None of these cases are controlling.
On the other hand, practically the exact question was decided by Judge Speer in the case of Jaffrey v. Brown (C. C.) 29 Fed. 476, where the description was, “Our entire stock of dry goods, boots, shoes, hats, clothing, and notions, and such other goods as are usually kept in a first class country store,” without any indication as to the whereabouts of the goods, or without any other language of identification, and it was held that the description was not sufficient. This case was cited with approval in the Case of In re Petersen (D. C.) 252 Fed. 849, 851.
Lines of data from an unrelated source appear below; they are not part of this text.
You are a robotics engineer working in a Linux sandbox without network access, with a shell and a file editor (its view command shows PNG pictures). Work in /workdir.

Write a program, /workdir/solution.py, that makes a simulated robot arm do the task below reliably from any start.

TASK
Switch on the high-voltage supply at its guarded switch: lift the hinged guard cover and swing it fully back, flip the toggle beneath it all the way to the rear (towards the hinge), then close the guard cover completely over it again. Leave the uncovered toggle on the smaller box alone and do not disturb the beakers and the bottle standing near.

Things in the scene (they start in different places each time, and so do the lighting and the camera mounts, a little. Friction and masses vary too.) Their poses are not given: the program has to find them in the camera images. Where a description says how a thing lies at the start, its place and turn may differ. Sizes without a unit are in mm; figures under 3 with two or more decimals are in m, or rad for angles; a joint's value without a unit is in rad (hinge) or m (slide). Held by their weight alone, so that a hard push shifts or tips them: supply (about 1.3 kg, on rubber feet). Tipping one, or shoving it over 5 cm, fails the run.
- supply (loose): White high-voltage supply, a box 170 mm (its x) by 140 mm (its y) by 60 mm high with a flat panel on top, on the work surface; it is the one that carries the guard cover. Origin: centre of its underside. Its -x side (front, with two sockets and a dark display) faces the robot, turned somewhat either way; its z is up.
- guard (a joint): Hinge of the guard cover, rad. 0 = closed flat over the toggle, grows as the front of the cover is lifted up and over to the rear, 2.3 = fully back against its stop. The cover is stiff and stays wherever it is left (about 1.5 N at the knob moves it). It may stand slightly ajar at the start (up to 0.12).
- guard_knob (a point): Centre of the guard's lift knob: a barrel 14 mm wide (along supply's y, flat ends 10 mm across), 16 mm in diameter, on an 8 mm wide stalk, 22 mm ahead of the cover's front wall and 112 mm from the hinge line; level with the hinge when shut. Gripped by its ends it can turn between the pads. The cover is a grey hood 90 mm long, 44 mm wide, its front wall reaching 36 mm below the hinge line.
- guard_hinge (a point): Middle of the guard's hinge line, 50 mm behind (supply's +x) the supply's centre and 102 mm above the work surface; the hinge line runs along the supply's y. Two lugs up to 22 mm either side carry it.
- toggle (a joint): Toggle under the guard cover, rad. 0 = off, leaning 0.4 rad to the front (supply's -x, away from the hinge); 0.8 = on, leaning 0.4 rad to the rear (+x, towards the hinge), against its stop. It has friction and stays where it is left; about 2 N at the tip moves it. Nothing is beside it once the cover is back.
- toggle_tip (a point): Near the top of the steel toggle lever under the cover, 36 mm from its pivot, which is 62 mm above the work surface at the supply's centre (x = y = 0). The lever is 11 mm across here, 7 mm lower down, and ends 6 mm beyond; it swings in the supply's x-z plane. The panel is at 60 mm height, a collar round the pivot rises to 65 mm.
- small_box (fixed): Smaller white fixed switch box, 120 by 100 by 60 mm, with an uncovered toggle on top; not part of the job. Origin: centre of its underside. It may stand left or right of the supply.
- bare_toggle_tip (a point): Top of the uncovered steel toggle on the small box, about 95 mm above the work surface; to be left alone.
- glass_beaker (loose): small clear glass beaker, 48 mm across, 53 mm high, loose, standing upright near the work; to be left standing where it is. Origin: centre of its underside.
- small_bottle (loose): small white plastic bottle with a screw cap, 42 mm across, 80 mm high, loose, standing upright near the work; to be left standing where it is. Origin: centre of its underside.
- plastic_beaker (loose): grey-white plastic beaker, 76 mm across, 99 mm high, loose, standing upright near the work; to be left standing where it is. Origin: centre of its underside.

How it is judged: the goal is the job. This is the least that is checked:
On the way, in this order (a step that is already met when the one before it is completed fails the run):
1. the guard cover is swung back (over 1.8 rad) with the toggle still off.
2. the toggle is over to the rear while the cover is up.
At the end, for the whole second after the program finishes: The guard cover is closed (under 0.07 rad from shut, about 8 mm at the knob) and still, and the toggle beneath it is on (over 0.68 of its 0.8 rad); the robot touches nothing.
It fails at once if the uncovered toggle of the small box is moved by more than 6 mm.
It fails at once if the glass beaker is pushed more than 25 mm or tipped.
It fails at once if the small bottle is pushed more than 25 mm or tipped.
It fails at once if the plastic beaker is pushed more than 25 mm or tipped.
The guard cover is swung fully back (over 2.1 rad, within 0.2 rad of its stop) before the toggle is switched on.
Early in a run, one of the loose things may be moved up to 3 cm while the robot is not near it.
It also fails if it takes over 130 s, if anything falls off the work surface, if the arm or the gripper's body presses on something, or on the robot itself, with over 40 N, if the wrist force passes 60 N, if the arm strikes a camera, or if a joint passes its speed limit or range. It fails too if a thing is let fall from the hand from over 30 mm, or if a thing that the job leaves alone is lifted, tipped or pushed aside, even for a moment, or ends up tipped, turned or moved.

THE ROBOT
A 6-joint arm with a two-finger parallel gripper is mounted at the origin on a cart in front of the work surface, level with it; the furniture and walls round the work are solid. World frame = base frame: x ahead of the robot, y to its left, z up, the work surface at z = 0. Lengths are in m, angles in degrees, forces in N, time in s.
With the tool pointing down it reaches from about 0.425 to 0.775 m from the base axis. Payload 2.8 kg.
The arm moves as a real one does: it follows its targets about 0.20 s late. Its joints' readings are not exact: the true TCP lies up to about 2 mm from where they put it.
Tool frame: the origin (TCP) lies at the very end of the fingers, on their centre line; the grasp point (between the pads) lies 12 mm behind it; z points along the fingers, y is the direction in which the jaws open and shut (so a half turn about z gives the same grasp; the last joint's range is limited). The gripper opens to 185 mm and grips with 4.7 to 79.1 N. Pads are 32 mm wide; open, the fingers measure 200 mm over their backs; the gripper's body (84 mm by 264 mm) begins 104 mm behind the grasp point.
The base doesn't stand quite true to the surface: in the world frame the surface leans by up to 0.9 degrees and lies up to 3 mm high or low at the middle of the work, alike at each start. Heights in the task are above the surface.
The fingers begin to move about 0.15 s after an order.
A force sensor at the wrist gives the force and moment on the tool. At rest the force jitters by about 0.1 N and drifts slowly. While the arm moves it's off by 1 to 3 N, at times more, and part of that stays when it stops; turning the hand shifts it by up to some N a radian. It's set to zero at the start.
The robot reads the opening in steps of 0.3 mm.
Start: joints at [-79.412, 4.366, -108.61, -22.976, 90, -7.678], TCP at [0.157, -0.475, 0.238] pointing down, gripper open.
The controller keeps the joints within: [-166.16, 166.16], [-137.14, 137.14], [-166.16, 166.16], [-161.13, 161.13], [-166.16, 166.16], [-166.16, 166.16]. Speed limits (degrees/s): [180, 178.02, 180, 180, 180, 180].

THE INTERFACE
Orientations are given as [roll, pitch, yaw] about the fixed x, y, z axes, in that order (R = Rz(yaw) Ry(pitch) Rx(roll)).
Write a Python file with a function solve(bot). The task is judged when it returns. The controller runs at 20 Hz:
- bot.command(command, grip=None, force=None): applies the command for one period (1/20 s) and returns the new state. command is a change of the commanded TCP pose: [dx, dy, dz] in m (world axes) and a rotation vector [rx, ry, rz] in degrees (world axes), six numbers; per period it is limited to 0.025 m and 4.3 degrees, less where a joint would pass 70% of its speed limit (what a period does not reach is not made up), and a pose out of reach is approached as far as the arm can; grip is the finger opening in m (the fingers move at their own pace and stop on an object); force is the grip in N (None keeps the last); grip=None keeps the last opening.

That these decisions of the federal court are amply sustained by the Georgia courts will be realized by a reading of the various pertinent cases cited under section 3257 of Park’s Code of Georgia.
The opinion of the referee is disapproved, in so far as it holds that the description of the property was sufficient. The Bank of Graymont is permitted to participate as an unsecured creditor, but not as a mortgage creditor.